Uncertainties: Our currently anticipated level of revenue and cash flow are subject to some uncertainties. The amount of funds that we will require depends on several factors, including without limitation, the extent and timing of sales of our products, future inventory costs, the timing and costs associated with the expansion of our manufacturing, development, engineering and customer support capabilities, the timing and cost of our product development and enhancement activities and our operating results. We expect in the future to be able to generate cash flows from operations sufficient to satisfy our cash requirements, but if were unable to do so, we may need to seek alternative sources of cash. Potential sources of such cash could include leasing capital equipment, securing lines of credit, or making additional sales of our securities.
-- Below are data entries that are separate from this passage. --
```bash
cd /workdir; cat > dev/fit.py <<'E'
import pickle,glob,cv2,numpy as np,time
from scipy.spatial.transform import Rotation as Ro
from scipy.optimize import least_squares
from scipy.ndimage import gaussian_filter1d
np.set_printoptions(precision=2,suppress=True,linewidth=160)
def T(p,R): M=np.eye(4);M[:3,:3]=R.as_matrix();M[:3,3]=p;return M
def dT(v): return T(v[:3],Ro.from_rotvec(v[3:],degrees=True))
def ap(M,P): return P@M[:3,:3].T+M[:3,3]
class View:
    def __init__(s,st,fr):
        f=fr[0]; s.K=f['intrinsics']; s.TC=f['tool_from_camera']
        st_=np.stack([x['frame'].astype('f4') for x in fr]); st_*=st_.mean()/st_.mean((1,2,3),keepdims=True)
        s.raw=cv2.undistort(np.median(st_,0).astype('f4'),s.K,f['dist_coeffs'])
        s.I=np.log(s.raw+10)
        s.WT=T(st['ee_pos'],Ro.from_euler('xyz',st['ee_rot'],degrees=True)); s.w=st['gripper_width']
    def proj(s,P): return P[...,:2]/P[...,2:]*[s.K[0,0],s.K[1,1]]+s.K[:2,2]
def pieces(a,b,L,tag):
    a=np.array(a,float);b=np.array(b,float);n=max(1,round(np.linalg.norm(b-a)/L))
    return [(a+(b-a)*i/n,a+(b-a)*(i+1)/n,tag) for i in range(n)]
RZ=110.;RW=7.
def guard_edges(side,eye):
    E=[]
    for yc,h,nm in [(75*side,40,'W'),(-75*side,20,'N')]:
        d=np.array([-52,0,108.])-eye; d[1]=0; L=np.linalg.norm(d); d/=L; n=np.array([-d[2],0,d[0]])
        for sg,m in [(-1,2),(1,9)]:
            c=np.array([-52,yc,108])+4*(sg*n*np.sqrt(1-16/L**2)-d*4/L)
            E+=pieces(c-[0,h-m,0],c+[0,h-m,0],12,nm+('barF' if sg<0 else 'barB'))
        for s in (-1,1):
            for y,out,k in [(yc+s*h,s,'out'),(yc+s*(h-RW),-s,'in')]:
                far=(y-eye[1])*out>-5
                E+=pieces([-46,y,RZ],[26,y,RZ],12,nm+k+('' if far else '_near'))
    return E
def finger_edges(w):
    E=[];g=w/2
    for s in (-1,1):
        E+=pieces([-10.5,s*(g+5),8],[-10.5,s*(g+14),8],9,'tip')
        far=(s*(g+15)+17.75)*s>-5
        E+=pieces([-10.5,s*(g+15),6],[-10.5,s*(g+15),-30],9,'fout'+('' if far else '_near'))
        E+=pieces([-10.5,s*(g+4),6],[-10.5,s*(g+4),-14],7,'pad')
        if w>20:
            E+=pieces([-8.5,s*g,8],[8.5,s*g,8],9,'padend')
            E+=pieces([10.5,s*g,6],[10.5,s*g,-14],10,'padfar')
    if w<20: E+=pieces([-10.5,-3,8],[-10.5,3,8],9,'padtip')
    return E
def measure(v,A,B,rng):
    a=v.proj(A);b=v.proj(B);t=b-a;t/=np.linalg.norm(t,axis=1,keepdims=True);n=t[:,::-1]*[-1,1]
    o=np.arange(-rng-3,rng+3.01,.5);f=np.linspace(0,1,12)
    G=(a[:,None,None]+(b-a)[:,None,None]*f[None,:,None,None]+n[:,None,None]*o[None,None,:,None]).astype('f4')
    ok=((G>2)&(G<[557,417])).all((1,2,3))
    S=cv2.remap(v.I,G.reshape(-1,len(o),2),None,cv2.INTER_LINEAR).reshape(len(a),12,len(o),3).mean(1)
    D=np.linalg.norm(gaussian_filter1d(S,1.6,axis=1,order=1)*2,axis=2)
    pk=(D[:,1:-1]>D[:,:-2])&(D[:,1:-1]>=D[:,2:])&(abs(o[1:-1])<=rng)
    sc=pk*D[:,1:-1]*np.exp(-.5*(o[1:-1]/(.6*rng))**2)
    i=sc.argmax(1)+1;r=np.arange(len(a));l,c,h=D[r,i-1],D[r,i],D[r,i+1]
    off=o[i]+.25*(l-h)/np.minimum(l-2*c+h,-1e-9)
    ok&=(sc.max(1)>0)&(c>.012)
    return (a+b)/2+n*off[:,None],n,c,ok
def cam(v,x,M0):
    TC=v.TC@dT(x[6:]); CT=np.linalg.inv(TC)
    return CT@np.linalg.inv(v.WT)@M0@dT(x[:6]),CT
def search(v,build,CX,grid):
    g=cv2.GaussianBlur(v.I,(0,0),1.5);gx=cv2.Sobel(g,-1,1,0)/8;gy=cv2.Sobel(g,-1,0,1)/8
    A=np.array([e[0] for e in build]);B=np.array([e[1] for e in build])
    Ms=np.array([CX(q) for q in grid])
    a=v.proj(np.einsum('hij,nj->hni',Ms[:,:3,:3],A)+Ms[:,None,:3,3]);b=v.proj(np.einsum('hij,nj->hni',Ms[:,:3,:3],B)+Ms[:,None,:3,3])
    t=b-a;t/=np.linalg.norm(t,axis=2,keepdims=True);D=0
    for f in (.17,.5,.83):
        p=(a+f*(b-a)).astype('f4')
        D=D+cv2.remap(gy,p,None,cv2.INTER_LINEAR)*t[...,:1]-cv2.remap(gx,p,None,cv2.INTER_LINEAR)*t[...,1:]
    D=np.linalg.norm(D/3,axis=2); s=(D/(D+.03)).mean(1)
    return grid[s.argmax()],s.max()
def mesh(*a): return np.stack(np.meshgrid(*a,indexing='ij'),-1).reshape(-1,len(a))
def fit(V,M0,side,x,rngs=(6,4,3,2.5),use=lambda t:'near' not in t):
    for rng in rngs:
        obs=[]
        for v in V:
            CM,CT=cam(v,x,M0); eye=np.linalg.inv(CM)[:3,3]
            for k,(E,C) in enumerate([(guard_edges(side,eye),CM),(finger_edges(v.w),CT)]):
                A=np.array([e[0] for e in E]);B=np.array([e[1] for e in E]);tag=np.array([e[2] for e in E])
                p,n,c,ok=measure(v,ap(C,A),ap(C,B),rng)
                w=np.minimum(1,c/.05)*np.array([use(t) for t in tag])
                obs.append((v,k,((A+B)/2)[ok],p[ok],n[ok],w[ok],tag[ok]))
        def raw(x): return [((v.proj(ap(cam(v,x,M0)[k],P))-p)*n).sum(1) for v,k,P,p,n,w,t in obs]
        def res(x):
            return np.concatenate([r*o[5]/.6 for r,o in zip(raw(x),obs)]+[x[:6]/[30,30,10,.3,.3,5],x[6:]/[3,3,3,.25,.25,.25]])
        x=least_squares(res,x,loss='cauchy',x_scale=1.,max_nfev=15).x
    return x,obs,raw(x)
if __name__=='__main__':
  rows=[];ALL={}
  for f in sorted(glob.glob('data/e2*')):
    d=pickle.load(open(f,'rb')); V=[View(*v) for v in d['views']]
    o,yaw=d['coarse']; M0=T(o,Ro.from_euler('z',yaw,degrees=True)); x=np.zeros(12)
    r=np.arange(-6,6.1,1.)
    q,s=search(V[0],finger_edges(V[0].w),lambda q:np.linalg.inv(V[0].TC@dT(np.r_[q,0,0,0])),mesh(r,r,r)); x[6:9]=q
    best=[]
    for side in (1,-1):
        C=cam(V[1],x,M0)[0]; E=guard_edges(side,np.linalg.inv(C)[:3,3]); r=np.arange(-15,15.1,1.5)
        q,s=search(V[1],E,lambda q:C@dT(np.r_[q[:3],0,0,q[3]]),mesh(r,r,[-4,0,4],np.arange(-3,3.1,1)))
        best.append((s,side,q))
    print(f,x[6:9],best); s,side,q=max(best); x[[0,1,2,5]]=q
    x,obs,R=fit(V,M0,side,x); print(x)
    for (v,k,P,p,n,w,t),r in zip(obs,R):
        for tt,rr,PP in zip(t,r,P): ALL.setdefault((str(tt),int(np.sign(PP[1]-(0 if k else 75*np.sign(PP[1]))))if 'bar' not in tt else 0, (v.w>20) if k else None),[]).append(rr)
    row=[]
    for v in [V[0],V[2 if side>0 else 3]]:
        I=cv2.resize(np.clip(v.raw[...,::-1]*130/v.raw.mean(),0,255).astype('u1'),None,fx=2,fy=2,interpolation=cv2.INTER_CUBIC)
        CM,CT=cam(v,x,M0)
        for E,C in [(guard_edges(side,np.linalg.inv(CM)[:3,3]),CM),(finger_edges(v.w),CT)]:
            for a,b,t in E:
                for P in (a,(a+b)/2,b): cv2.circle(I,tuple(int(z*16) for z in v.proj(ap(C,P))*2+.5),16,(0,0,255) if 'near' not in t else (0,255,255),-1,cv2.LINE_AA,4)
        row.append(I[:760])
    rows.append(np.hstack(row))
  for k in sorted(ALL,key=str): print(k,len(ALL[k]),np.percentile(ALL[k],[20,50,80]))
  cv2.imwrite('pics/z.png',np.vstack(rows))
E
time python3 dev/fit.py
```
If we raise funds through the sale of securities, the common stock currently outstanding could be diluted.  There is a risk that such additional financing may not be available, or may not be available on acceptable terms, and the inability to obtain additional financing or generate sufficient cash from operations could require us to reduce or eliminate expenditures for capital equipment, research and development, production, or marketing of our products, or otherwise curtail or discontinue our operations, which could have a material adverse effect on our business, financial condition and results of operations. Finally, realization of a major portion of the assets shown on our balance sheet is dependent upon the success of our future operations.

 

Inflation

 

We do not believe that inflation has had or is likely to have any significant impact on our revenues. However, there is currently a shortage of the type of steel we use in our products. We currently have enough steel on hand or on order to manufacture to our existing contracts. We continue to purchase steel anticipating future requirements. If the price of steel increases significantly, the cost of our products could increase. It is unlikely we will be able to pass on this cost under our current contracts. As a result, if the cost of our raw materials increases, our profitability, if any, could decrease.

 

Subsidiaries

 

As of June 30,, 2005, we had two wholly-owned subsidiaries, Force Protection Industries, Inc. a Nevada corporation and TSG, International, a Nevada corporation.

 

Contractual Obligations

 

Leases

 

The Company leases space in three buildings in Ladson, South Carolina for its principal executive offices and manufacturing facilities.

 

The term of the lease for Building One is three years, with a 5 year option, starting June 1, 2005.  Annual rent is $119,880 plus utilities, taxes and maintenance. The Company has 7,190 square feet of office space and 9,139 square feet of warehouse space in Building One.

 

The term of the lease for Building Two is five years starting July 15, 2004, with an option to renew for another five years. Annual rent is $439,500 for the first year plus utilities, taxes and maintenance, and $439,500 base rental for the next four years, which may be adjusted by increases to the Consumer Price Factor by three to seven percent.

 

The term of the lease for Building Three is five years starting October 15, 2003. Annual rent is $215,000 for the first year plus utilities, taxes and maintenance, and $258,000 base rental for the next four years. The Company has 84,800 square feet of space in Building Three.

 

We have deposited $160,000 to secure the building leases.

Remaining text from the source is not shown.